Nachruf auf einen Utopisten: Freie Luftschlösser
Der Stuttgarter Architekt Frei Otto brachte der Baukunst das Schweben bei. Nun ist er gestorben. Posthum erhält er nun den Pritzker-Preis.
Seifenblasen hat er ausführlich studiert. Mit Spinnweben beschäftigte er sich, mit deren Struktur, deren atemberaubender Statik. Von der Natur schaute er sich die kühnsten Gebäude für Nachkriegsdeutschland ab.
Gebaut hat Frei Otto nur sehr wenig davon. Die meisten seiner Konstruktionen sind Utopie geblieben, „Luftschlösser“, wie Otto sie selbst nannte. Am Montag ist der Visionär mit 89 Jahren in seinem Haus bei Stuttgart verstorben.
Frei Otto hat einige sehr entscheidende Bauten hinterlassen. Mit einer von Anfang an konsequenten Formensprache. Nach seinem Studium an der TU Berlin führte ein Stipendium den gebürtigen Chemnitzer in die USA. Dort lernte er Eero Saarinen kennen, den finnischen Designer des New Yorker Terminals für die Fluglinie TWA – ein Flughafengebäude, das in Form eines Raumschiffs bis heute die Zukunft erwartet – die käferhaften Flügel weit geöffnet.
In Ottos frühen Gebäuden, wie die zwei Kirchen, die er in Bremen baute, lässt sich bereits diese Extravaganz erkennen, der kosmisch-ausgreifende Schwung, den er in die vernagelte Nachkriegs-BRD brachte.
Konstrukteur der Kühnheit
Otto war der Konstrukteur hinter der Kühnheit, er errechnete händisch, was heute aufwändige Computerprogramme bewältigen.
1958 eröffnete er die Entwicklungsstätte für den Leichtbau, 1968 zog er nach Stuttgart um, wo er sein Institut an der dortigen Technischen Hochschule eröffnet, das bis heute Konstrukteure aus aller Welt anzieht.
Zusammen mit Biologen, Anthropologen, Physikern forscht er an der Übertragung natürlicher Baupläne auf die Technik, im zentralen Fokus steht dabei für Otto das hängende Dach, von dem er selbst in seiner Doktorarbeit bemerkt: „Es ist Architektur – ist Haus.“
Grandios unter Beweis gestellt hat Otto dies zweifellos im Zeltdach, das den Münchner Olympiapark überzieht wie ein gigantisches Spinnen-Netz: die Spiele 1972 behauste er unter diesem gleichsam tollkühnen wie intimen Geflecht, das bis heute zurecht als das Gesicht einer demokratischen Bundesrepublik gilt: Diese transparente Konstruktion will die Welt hineinschauen lassen, von wo auch immer. Und die Stadt öffnet sich im wallenden Zeltbett mutig dem Himmel.
Himmelszelte
Selten hat Architektur das Image Deutschlands so positiv geprägt, dem Denken gleichzeitig so konsequent Flügel verliehen wie Ottos Himmelszelte.
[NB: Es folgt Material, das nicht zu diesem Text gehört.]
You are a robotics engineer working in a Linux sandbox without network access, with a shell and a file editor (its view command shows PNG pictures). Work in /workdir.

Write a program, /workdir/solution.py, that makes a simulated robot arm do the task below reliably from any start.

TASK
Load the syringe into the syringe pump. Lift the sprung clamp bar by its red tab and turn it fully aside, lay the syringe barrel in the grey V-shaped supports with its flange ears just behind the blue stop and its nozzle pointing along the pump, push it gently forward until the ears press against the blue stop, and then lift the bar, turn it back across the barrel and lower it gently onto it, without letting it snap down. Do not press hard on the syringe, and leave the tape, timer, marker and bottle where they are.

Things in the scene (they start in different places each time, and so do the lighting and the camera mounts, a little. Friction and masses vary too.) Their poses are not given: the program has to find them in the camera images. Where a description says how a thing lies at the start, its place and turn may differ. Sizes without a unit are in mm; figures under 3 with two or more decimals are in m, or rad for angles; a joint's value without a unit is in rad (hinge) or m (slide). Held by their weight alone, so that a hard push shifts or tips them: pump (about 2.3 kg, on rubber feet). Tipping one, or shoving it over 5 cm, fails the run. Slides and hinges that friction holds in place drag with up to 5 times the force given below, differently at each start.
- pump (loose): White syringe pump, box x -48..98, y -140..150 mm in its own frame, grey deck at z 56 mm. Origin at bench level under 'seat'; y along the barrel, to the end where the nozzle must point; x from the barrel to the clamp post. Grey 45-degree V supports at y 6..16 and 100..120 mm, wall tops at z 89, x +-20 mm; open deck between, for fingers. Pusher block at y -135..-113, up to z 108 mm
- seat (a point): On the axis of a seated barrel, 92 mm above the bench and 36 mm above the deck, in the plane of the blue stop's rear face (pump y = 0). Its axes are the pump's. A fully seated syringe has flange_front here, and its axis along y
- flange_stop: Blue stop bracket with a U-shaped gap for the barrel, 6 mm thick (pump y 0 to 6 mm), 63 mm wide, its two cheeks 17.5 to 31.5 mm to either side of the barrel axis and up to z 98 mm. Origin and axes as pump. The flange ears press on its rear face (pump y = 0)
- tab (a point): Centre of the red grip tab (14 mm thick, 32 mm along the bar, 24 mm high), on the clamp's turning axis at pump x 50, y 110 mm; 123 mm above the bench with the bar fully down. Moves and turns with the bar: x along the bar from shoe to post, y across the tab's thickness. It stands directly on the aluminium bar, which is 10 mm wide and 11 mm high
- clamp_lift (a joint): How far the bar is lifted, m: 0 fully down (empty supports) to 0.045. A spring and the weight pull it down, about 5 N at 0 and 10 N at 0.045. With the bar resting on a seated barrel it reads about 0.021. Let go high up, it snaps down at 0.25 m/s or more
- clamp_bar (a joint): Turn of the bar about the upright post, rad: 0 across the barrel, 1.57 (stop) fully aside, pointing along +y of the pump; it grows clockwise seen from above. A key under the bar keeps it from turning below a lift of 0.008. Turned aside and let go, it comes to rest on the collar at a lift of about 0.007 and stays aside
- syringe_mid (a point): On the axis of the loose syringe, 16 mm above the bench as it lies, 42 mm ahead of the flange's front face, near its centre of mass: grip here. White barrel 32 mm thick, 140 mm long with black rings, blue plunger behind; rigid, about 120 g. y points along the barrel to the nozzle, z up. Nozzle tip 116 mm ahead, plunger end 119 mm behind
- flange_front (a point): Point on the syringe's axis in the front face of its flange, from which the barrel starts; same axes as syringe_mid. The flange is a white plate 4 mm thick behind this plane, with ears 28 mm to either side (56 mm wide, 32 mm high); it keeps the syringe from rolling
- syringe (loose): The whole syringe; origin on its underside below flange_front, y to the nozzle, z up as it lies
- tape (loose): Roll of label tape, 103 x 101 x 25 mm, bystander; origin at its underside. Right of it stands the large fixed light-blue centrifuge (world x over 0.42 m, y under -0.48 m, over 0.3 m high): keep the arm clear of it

Otto setzte weitere Meilensteine, nicht nur in Deutschland. Für Pink Floyds Open Air-Tournee 1977 schuf er dynamische Schirme, grazile Pilzdächer. Sie beeindruckten amerikanische Nachwuchskollegen nachhaltig. Ottos Spiel mit dem Himmel, es ist ein janusartiges, ja paradoxes. Immer nach unten schützend, nach oben sich öffnend: Trichterförmig strömt das Licht ins Innere.
Seine Mitarbeit am Bahnhofsprojekt Stuttgart 21 wird erst in einigen Jahren zu bestaunen sein. Der Funktionsmolloch der heiß umkämpften Tunnelstation wird Otto ihren vielleicht einzigen architektonischen Impuls zu verdanken haben: Fensteraugen, die trichterförmig nach oben – wieder gen Himmel – gerichtet sind.
Viele seiner zahlreichen Modelle kamen nie zur Realisierung, Frei Otto bewahrte sie in seiner „Rumpelkammer“ seines Hauses im schwäbischen Warmbronn auf. Er war einer der Architekten, der mehr dachte als baute. Aber er wurde verstanden. Als zweiter Deutscher überhaupt erhält er nun posthum den renommierten Pritzker Preis.